Ethiopia’s prime minister calls for mass enlistment amid battlefield losses to Tigray rebels
Amid a string of battlefield losses that
have allowed rebels from Ethiopia’s northern Tigray region to move into
neighboring areas and down a key highway leading to the capital, Addis Ababa,
Ethiopia’s prime minister called Tuesday for a national war effort, including
mass enlistment.
“Now is the right time for all capable Ethiopians who
are of age to join the Defence Forces, Special Forces and militias and show
your patriotism,” Abiy Ahmed’s office said in a lengthy statement. He alleged
that the Tigray People’s Liberation Front (TPLF), a political party that
controlled Ethiopia for three decades and has been fighting the government for
the past nine months, is being aided by “foreign hands.”
In recent weeks, the war in Tigray has
spread into the Amhara and Afar regions as the TPLF’s militia has pursued its
stated aim of debilitating the military capabilities of Ethiopia’s government
and defeating aligned forces from neighboring Eritrea and ethnic militias that
support the government.
The increased fighting has deepened an
already dire humanitarian catastrophe. Millions of people in Tigray are relying
on aid to survive, but obstructionism that each warring side blames on the
other has severely hampered aid deliveries. Now, hundreds of thousands more
civilians in Amhara and Afar have been affected. In the three regions, at least
700,000 people are facing “emergency levels of hunger,” according to the United
Nations.
Last week, the TPLF seized the town of
Lalibela in the Amhara region, home to 12th- and 13th-century rock-hewn
churches that are world heritage sites. On Monday, the rebels pushed farther
into Amhara, taking the city of Woldiya, a key transport junction on the road
connecting Addis Ababa, the Amhara capital Bahir Dar, Djibouti and Tigray.
The war has been marked by alleged
atrocities committed by both sides.
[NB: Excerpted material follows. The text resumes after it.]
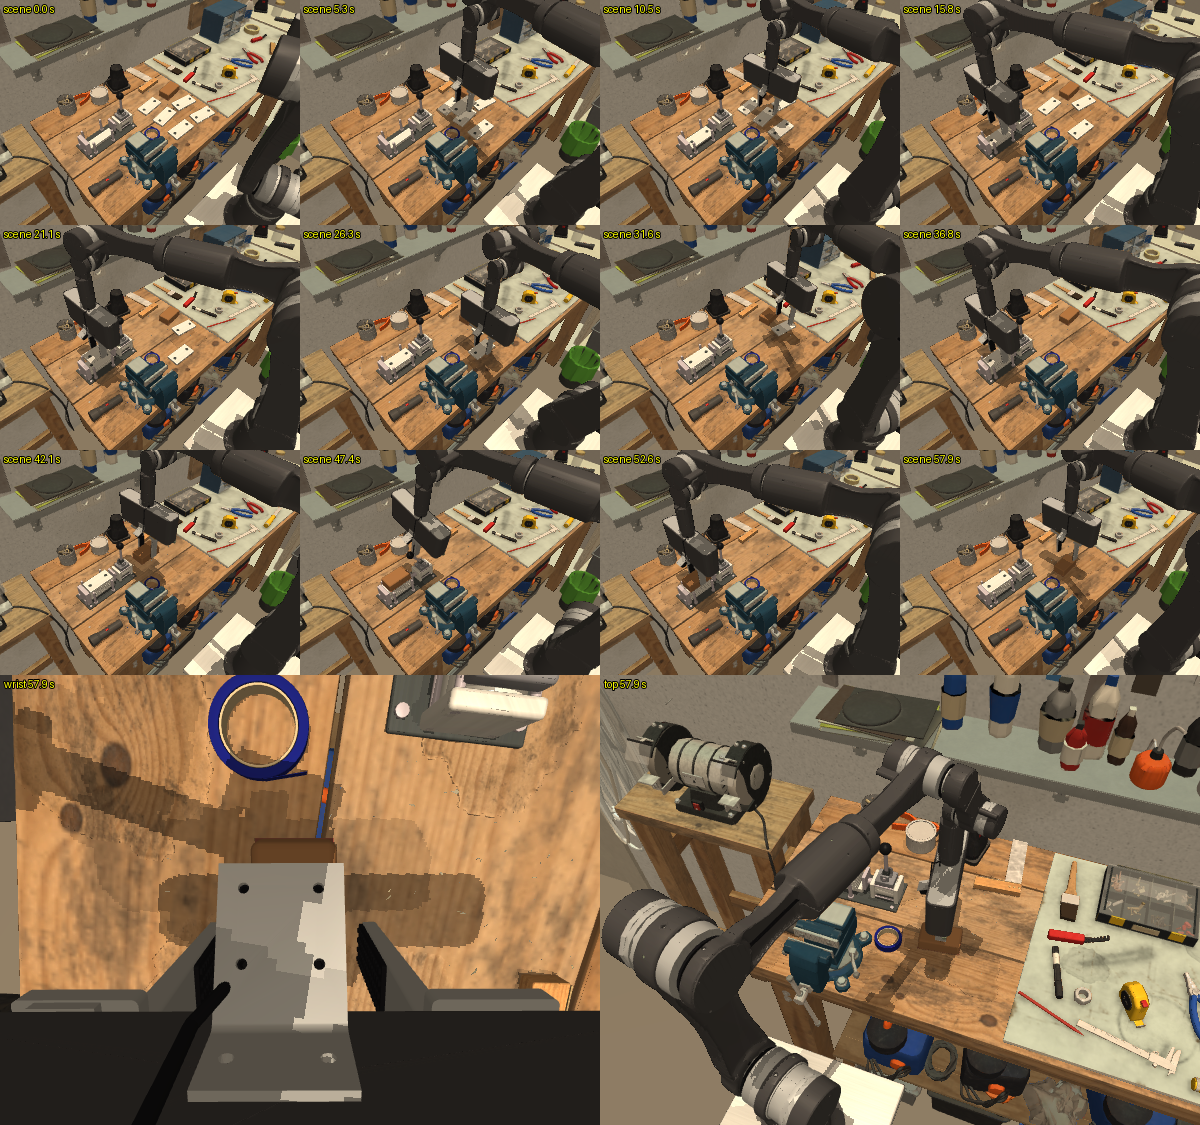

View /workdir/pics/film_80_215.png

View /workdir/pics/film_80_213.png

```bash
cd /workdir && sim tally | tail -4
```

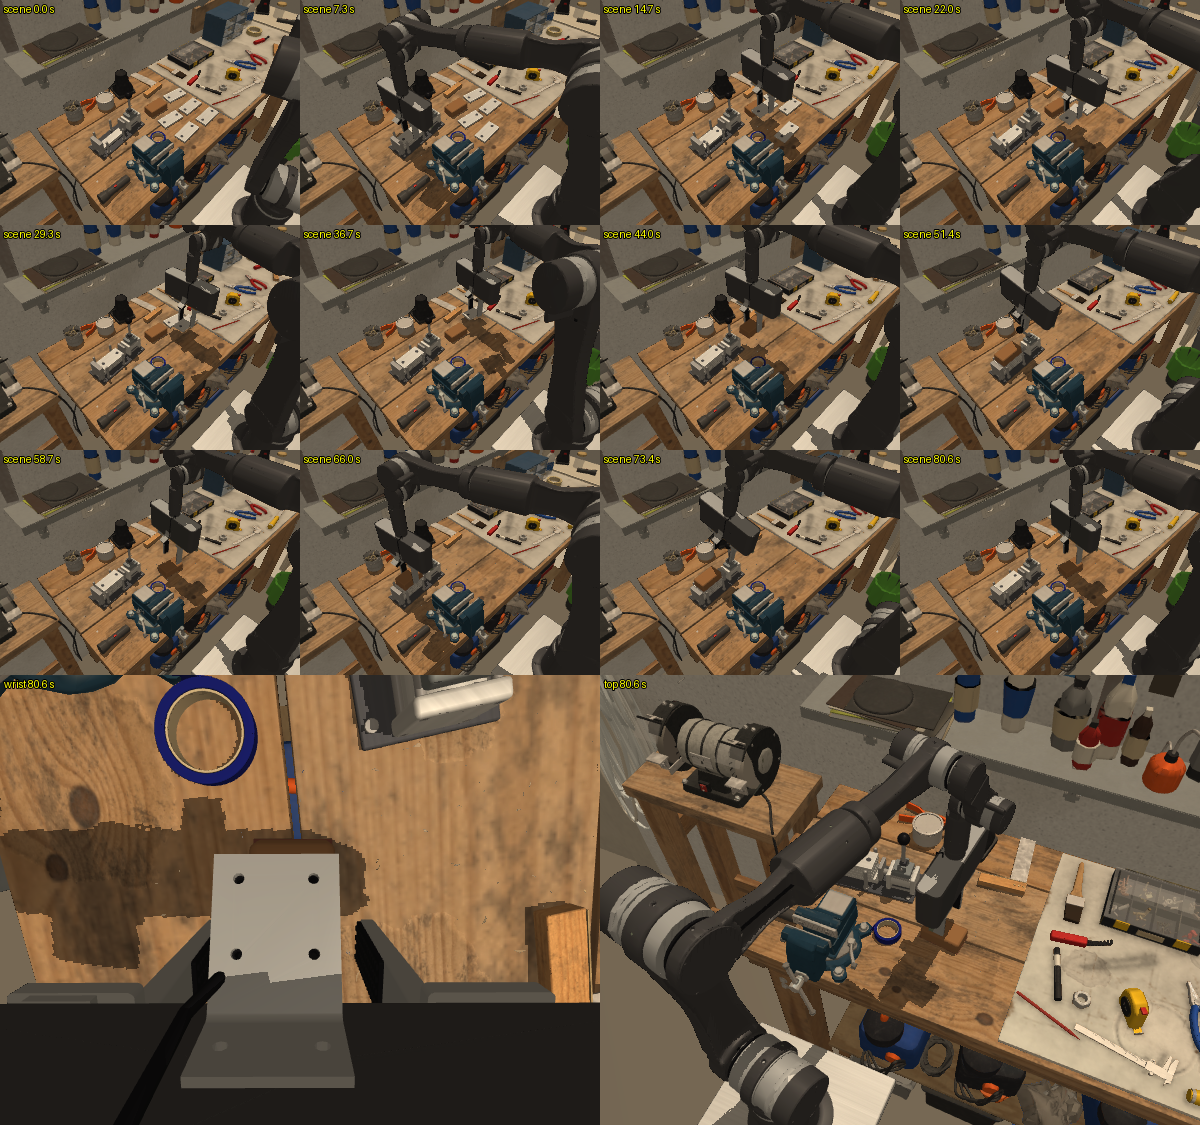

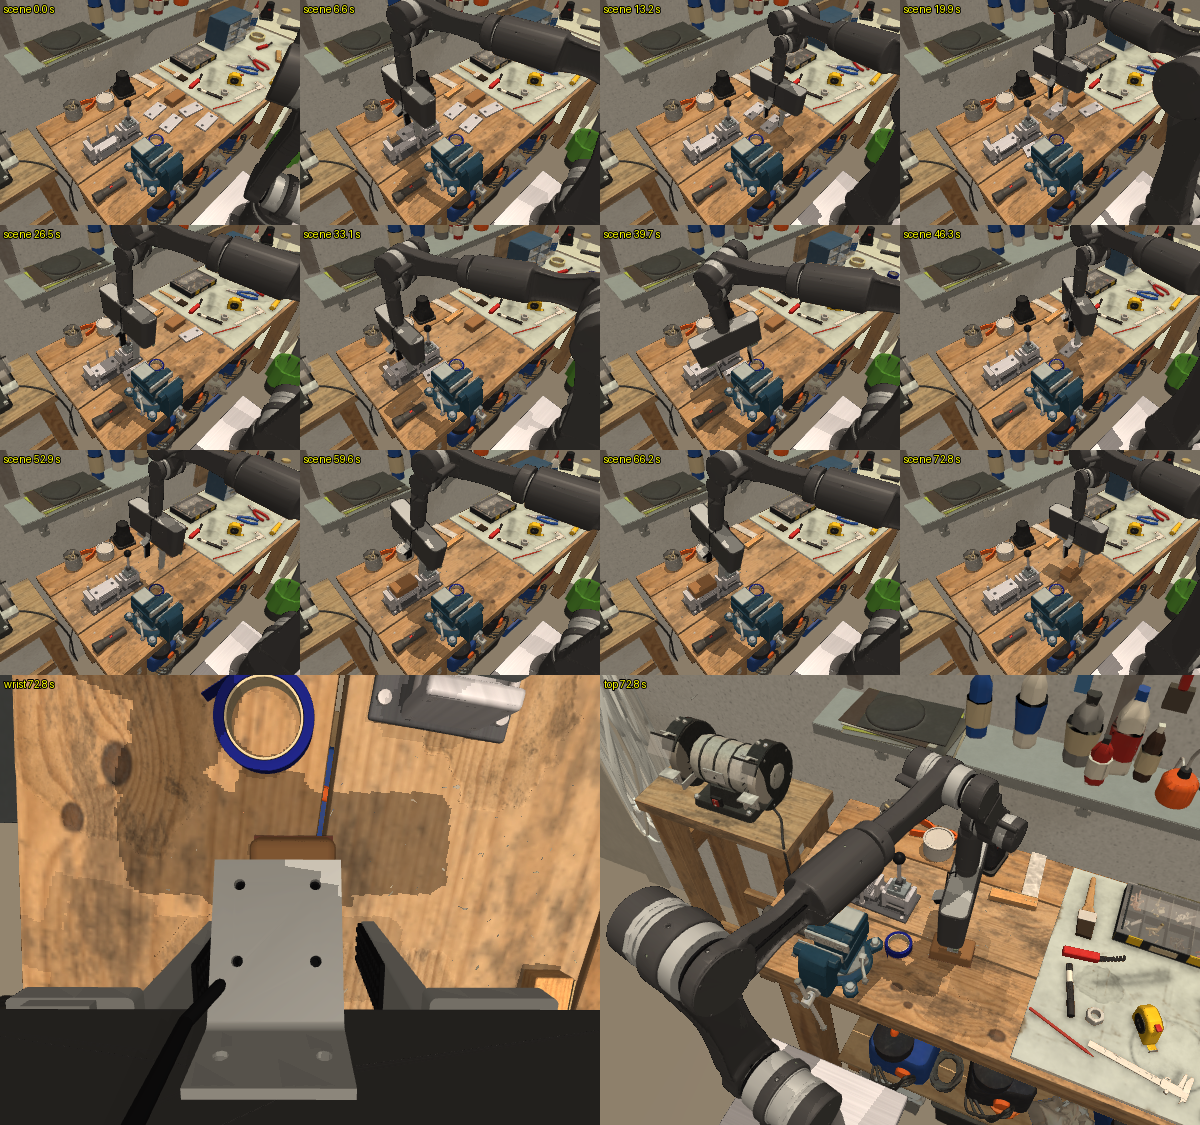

Because of a communications blackout and
heavily restricted access for journalists and human rights groups, independent
verification has been difficult, and the TPLF and Addis Ababa regularly blame
each other for specific incidents. The Ethiopian government has designated the
TPLF a “terrorist organization.”
Denouncing the latest atrocity, Henrietta
Fore, head of the U.N. children’s agency UNICEF, said Monday that she was
“extremely alarmed by the reported killing of over 200 people, including more
than 100 children, in attacks Thursday on displaced families” in the Afar
region. Her statement did not specify who might have been responsible.
At least a dozen aid workers have been
killed since November, when Abiy sent troops to Tigray to fight the TPLF after
the group staged an attack on a military base.
Washington has called for a cease-fire and
dialogue, but the situation on the ground has turned decidedly toward a broader
conflict. Abiy’s call for mass enlistment marked an expansion of a new strategy
that draws on regional militias from parts of Ethiopia, such as the Somali
region and Oromia, that were not previously involved in the war in Tigray.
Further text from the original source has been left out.